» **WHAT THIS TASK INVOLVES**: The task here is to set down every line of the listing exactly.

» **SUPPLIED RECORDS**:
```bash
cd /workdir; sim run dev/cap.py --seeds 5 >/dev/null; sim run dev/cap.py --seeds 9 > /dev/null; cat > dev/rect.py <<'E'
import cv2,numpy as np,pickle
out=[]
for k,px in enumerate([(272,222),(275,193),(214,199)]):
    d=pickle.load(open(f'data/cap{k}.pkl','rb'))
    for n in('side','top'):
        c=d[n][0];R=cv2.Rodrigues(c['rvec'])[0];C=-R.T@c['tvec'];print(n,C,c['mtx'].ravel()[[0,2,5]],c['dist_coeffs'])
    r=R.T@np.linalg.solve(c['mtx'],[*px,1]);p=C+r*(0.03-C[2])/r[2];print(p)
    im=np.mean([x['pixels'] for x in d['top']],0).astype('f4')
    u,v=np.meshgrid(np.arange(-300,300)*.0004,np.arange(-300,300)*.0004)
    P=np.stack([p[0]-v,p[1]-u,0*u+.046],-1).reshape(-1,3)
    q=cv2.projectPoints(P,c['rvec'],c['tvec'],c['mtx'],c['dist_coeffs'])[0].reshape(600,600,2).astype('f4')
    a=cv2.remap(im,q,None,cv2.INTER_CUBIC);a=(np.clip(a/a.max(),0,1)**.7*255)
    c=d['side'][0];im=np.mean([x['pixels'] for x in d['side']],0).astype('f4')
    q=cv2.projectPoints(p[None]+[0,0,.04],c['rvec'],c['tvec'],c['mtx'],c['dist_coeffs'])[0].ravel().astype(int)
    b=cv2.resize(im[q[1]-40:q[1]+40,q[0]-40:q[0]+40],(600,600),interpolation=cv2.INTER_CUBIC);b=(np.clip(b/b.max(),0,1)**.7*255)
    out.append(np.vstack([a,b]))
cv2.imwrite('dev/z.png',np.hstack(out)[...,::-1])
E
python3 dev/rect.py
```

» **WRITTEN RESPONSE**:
```bash
cd /workdir; sim run dev/cap.py --seeds 5 >/dev/null; sim run dev/cap.py --seeds 9 > /dev/null; cat > dev/rect.py <<'E'
import cv2,numpy as np,pickle
out=[]
for k,px in enumerate([(272,222),(275,193),(214,199)]):
    d=pickle.load(open(f'data/cap{k}.pkl','rb'))
    for n in('side','top'):
        c=d[n][0];R=cv2.Rodrigues(c['rvec'])[0];C=-R.T@c['tvec'];print(n,C,c['mtx'].ravel()[[0,2,5]],c['dist_coeffs'])
    r=R.T@np.linalg.solve(c['mtx'],[*px,1]);p=C+r*(0.03-C[2])/r[2];print(p)
    im=np.mean([x['pixels'] for x in d['top']],0).astype('f4')
    u,v=np.meshgrid(np.arange(-300,300)*.0004,np.arange(-300,300)*.0004)
    P=np.stack([p[0]-v,p[1]-u,0*u+.046],-1).reshape(-1,3)
    q=cv2.projectPoints(P,c['rvec'],c['tvec'],c['mtx'],c['dist_coeffs'])[0].reshape(600,600,2).astype('f4')
    a=cv2.remap(im,q,None,cv2.INTER_CUBIC);a=(np.clip(a/a.max(),0,1)**.7*255)
    c=d['side'][0];im=np.mean([x['pixels'] for x in d['side']],0).astype('f4')
    q=cv2.projectPoints(p[None]+[0,0,.04],c['rvec'],c['tvec'],c['mtx'],c['dist_coeffs'])[0].ravel().astype(int)
    b=cv2.resize(im[q[1]-40:q[1]+40,q[0]-40:q[0]+40],(600,600),interpolation=cv2.INTER_CUBIC);b=(np.clip(b/b.max(),0,1)**.7*255)
    out.append(np.vstack([a,b]))
cv2.imwrite('dev/z.png',np.hstack(out)[...,::-1])
E
python3 dev/rect.py
```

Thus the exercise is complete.